Cosa sta succedendo, quindi, da quando è iniziata l’offensiva su Gaza City? “Centinaia di migliaia di persone sono riuscite, dopo un lungo e pericoloso viaggio, a raggiungere le cosiddette aree sicure nel sud della Striscia, dove stiamo operando in diverse strutture, anche di fortuna. – risponde il direttore di MSF Svizzera – Anche lì però la sicurezza non è garantita: difficilmente si trova cibo o acqua e le persone dormono ormai per terra”.
C’è bisogno di un cessate il fuoco immediato
Stephen Cornish, direttore MSF Svizzera
Inoltre, cooperare con l’esercito israeliano è complicato, sottolinea Stephen Cornish: “Non abbiamo nemmeno libero accesso agli aiuti umanitari, ai rifornimenti essenziali. Alcuni ospedali non hanno più antibiotici, lavano e riutilizzano le bende, operano senza avere anestetici a sufficienza: sono condizioni praticamente disumane, ma noi continuiamo comunque a lavorare al massimo della nostra diligenza. Quello però di cui c’è davvero bisogno è un cessate il fuoco immediato”.
L’organizzazione chiede inoltre l’evacuazione di oltre 19’000 pazienti gravemente feriti che necessitano cure urgenti fuori da Gaza. A questo proposito, sottolinea Cornish, MSF saluta con favore l’iniziativa della Svizzera di accogliere pazienti e i loro accompagnatori (si tratterebbero, tuttavia, solo di 20 minorenni, ndr.), in collaborazione con l’Organizzazione Mondiale della Sanità.

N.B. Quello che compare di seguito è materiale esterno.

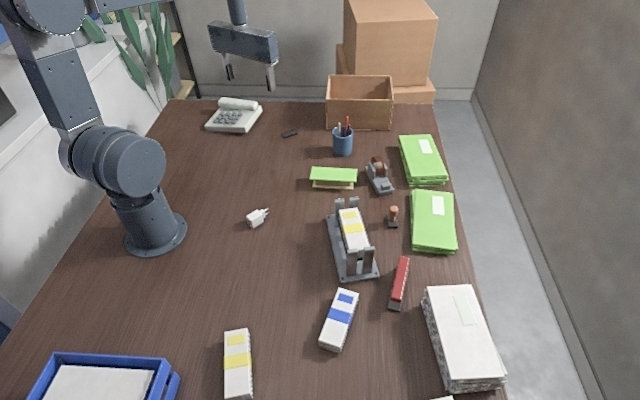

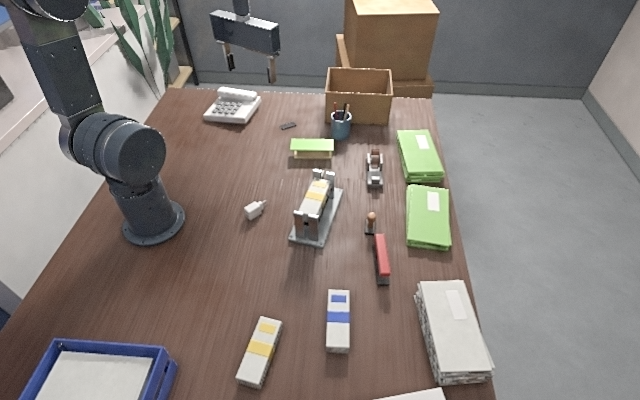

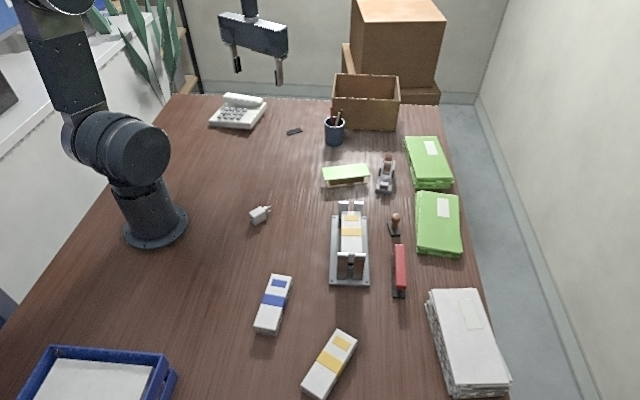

“Fondamentale non perdere la speranza”
Le scene che arrivano dalla Striscia di Gaza sono orribili, ma MSF è ancora in grado di operare, curare e salvare migliaia di persone, ribadisce Cornish al Telegiornale: “Riusciamo ancora a dare cibo e acqua a tantissimi individui e tutto questo è importante, perché ogni vita conta. È davvero fondamentale non perdere la speranza, mostrare empatia verso una popolazione prigioniera di una situazione orrenda che nessuno dovrebbe mai vivere. Penso anche ai nostri operatori sanitari sul posto che ogni giorno, dopo aver riposato in qualche modo in una tenda o in un edificio diroccato, si alzano e vanno al lavoro per aiutare e dico che noi non possiamo essere da meno”.

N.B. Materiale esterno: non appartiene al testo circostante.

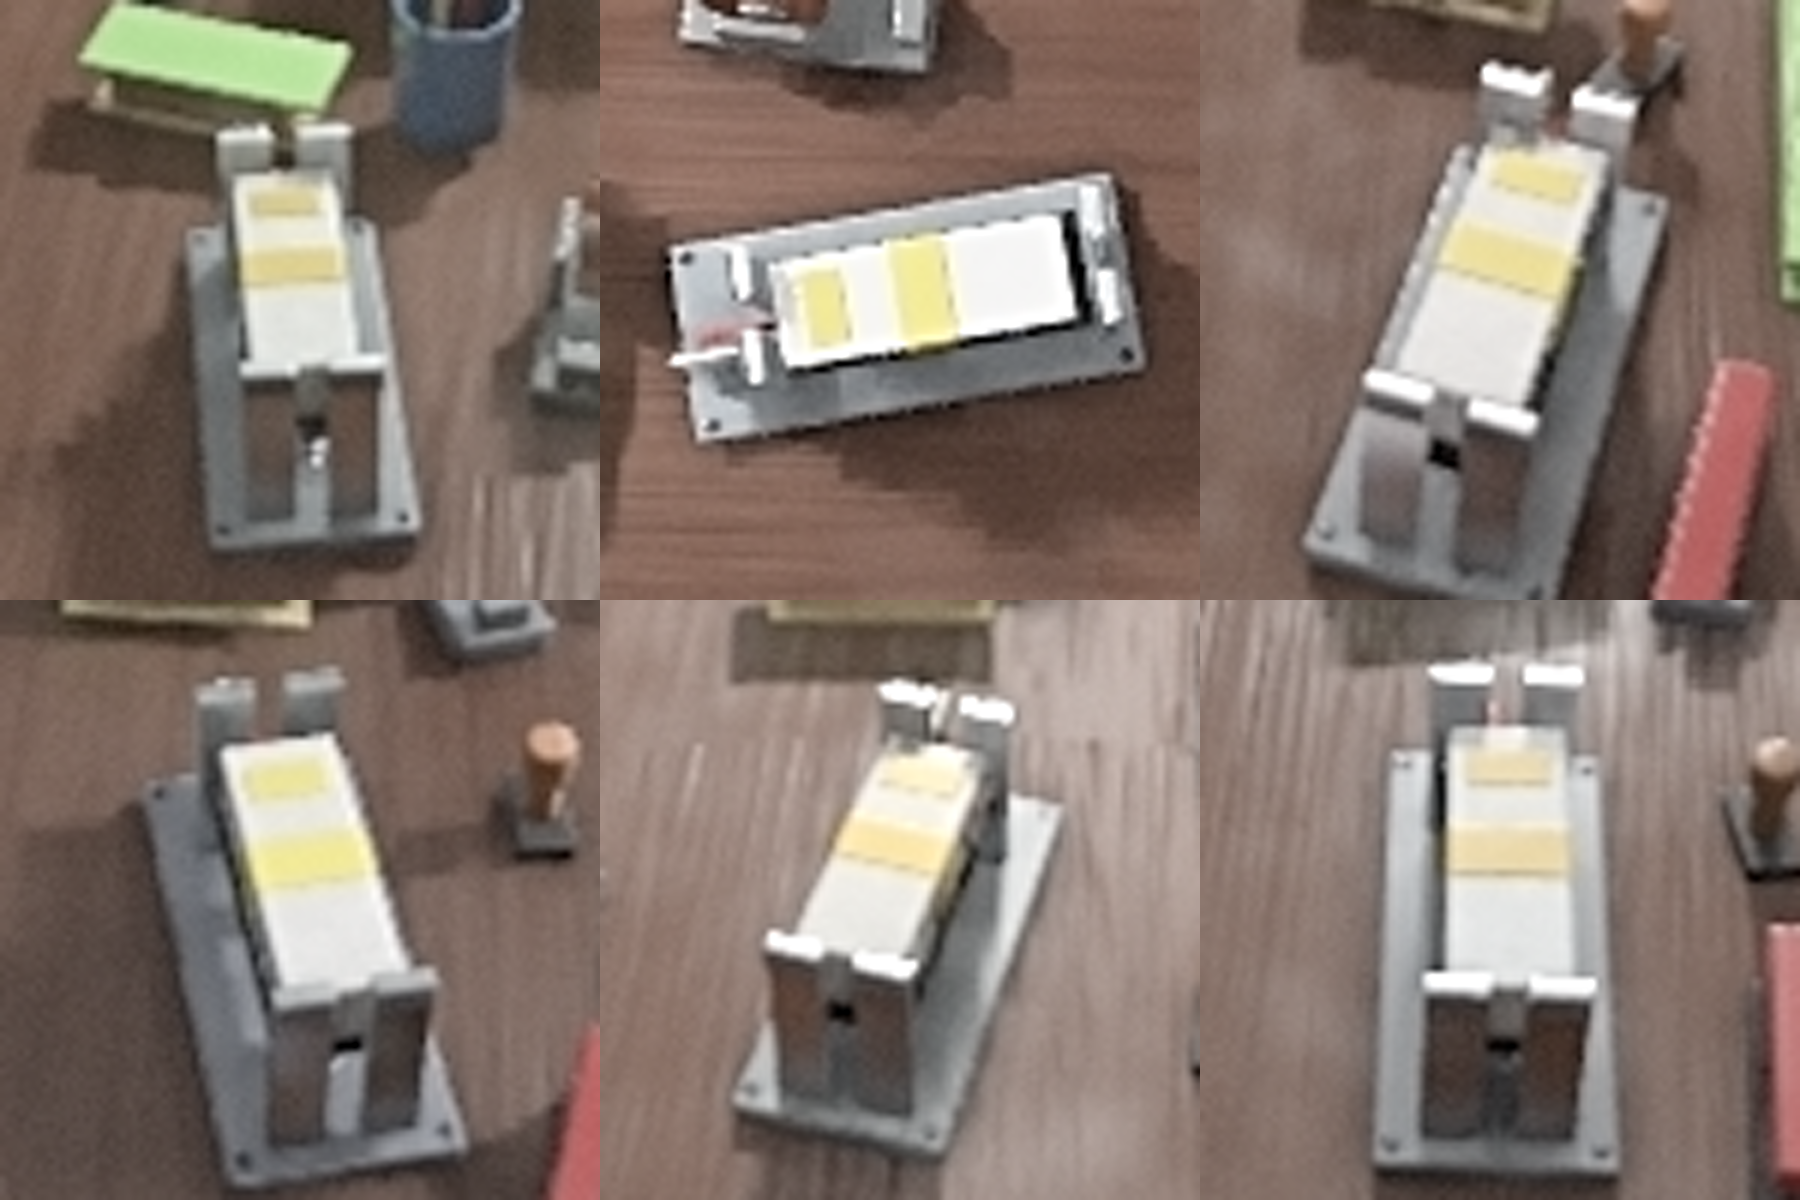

“Servono quindi donazioni e voci, dobbiamo continuare a insistere perché i politici facciano qualcosa. I medici non possono fermare un genocidio, i leader mondiali che sono all’ONU a New York in questi giorni invece possono e devono farlo”, spiega, per poi concludere con un appello all’empatia e all’azione: “Incoraggerei la popolazione svizzera a fare come sta facendo. Le persone hanno manifestato, hanno scritto ai loro politici, hanno finanziato le organizzazioni. E credo sia molto importante non perdere la speranza”.